Все, кто ни был поблизости, бросили свои дела, или ничего-не-деланье, и ринулись к месту происшествия пить вино. Неровные, грубо обтесанные камни мостовой, торчавшие торчком, словно нарочно для того, чтобы калечить всякого, кто осмелится на них ступить, задержали винный поток и образовали маленькие запруды, и около каждой такой запруды (смотря по ее размерам) теснились кучки или толпы жаждущих. Мужчины, стоя на коленях, зачерпывали вино, просто руками, сложив их ковшиком, и тут же и пили и давали пить женщинам, которые, нагнувшись через их плечи, жадно припадали губами к их рукам, торопясь сделать несколько глотков, прежде чем вино утечет между пальцев; другие — и мужчины и женщины — черпали вино осколками битой посуды или просто окунали платок, снятый с головы, и тут же выжимали его детишкам в рот; некоторые сооружали из грязи нечто вроде плотинок, дабы задержать винный поток, и, следуя указаниям наблюдателей, высунувшихся из окон, бросались то туда, то сюда, пытаясь преградить дорогу бегущим во все стороны ручьям; а кое-кто хватался за пропитанные винной гущей клепки и жадно вылизывал, сосал и даже грыз набухшее вином дерево.
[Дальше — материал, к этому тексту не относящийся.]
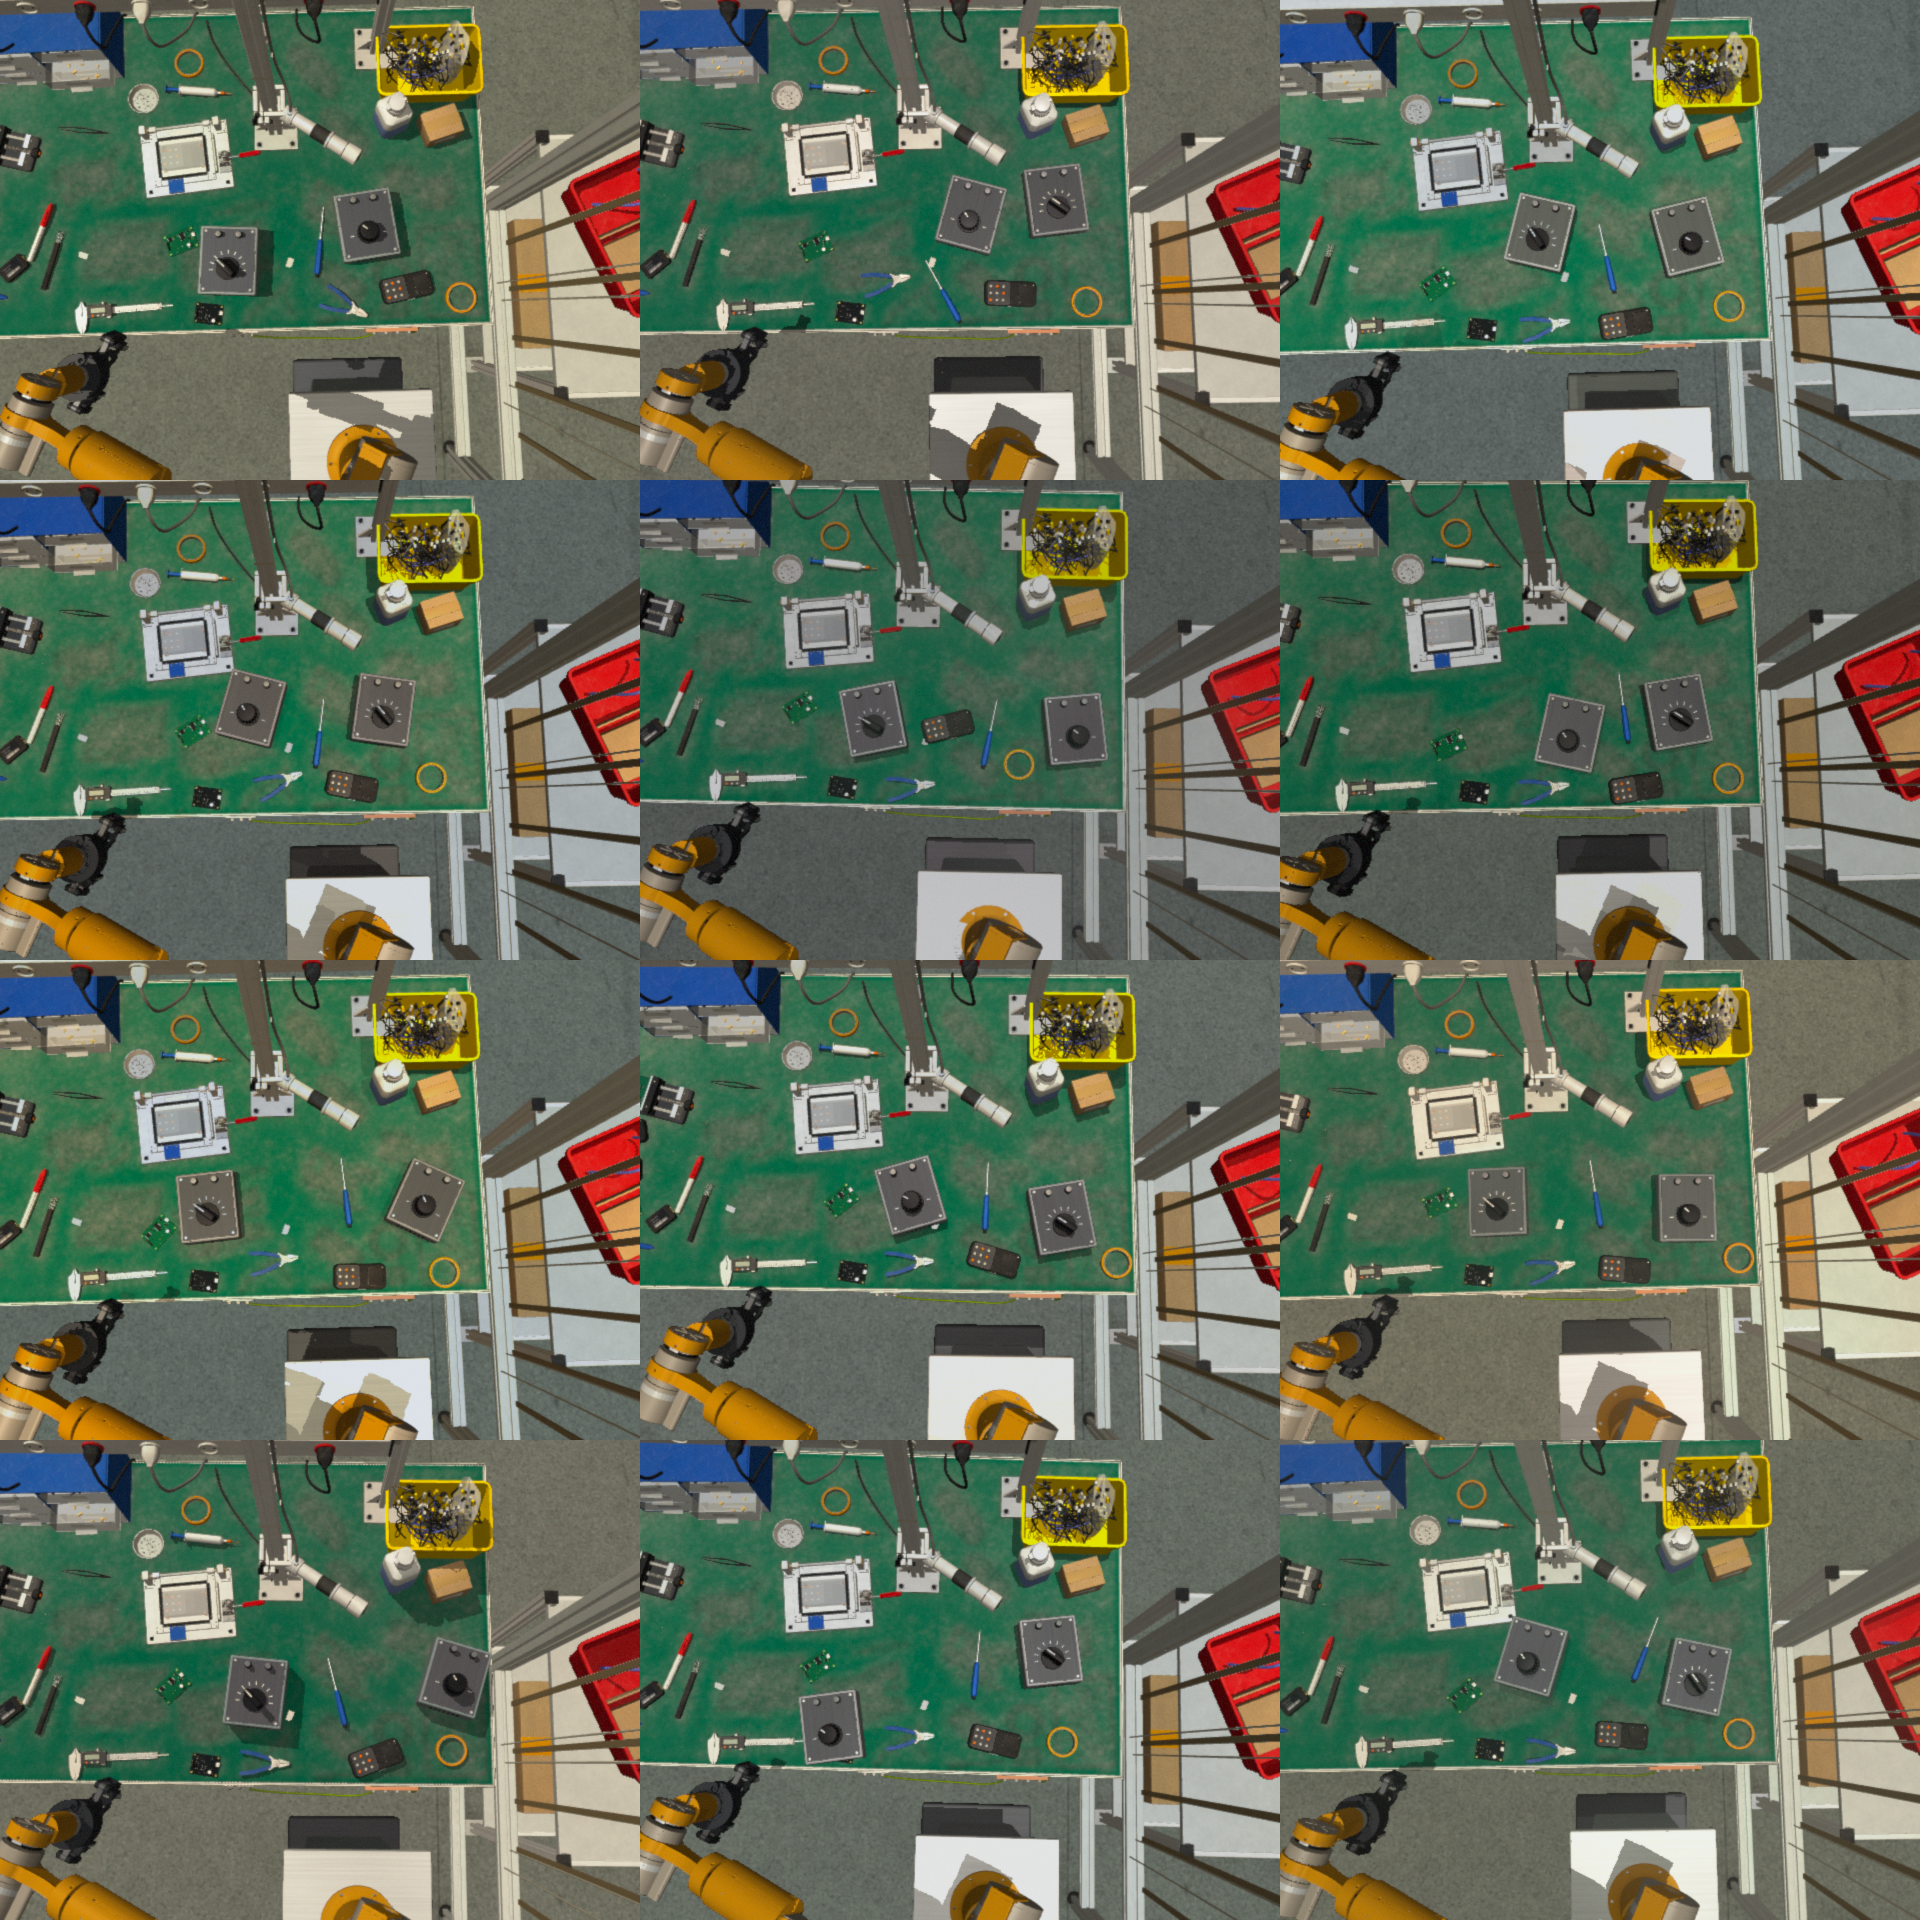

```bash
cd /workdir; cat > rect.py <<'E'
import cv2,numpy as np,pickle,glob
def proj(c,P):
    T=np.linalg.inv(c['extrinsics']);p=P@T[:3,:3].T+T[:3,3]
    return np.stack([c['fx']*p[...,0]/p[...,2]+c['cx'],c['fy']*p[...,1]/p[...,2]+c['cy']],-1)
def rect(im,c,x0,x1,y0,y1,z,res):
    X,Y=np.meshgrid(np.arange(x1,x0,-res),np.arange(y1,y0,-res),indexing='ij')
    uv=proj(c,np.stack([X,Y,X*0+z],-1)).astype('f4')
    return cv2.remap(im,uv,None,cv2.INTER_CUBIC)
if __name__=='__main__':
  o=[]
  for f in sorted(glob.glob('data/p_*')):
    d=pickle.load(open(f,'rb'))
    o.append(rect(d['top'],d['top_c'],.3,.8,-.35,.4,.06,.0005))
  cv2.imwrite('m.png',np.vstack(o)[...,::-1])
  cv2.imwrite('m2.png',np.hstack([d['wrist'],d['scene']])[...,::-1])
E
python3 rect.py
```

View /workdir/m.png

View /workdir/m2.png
Здесь не было водостока, вину некуда было уйти с мостовой, и ее не только всю осушили, не оставив ни капли, но вместе с вином поглотили такое количество грязи, что можно было подумать, уж не прошелся ли здесь старательный метельщик метлой и скребком, — да только вряд ли кто-либо из здешних жителей способен был представить себе такое чудо.
Звонкий хохот, изумленные возгласы, мужские, женские, детские голоса разносились по всей улице, пока шла эта охота за вином. В этом не было никакого буйства, просто всем стало очень весело. Всех объединяло чувство какого-то необыкновенного подъема, желание не отставать от других, готовность помочь друг другу, а у людей более удачливых или беспечных по натуре чувства эти проявлялись более бурно, — они бросались целоваться, обнимались, жали руки направо и налево, пили за здоровье друг друга или целой компанией в обнимку пускались в пляс. Когда все вино было выпито и колдобины, где оно собиралось особенно обильно, были так тщательно выскоблены, что на камнях мостовой вдоль и поперек отпечатались следы множества пальцев, — шумное оживленье кончилось так же внезапно, как и началось. Человек, оторвавшийся от пилки дров и оставивший пилу в полене, снова пустил ее в ход; женщина, бросившая на пороге горшок с горячей золой, которым она пыталась отогреть окоченевшие от холода скрюченные пальцы или посиневшие ручки и ножки своего ребенка, снова схватила горшок; мужчины с засученными рукавами, нечесаные, всклокоченные, с бледными испитыми лицами, выскочившие из своих подвалов на зимний дневной свет, снова поплелись к себе, и на улице воцарилось мрачное унынье, более свойственное ей, нежели веселье.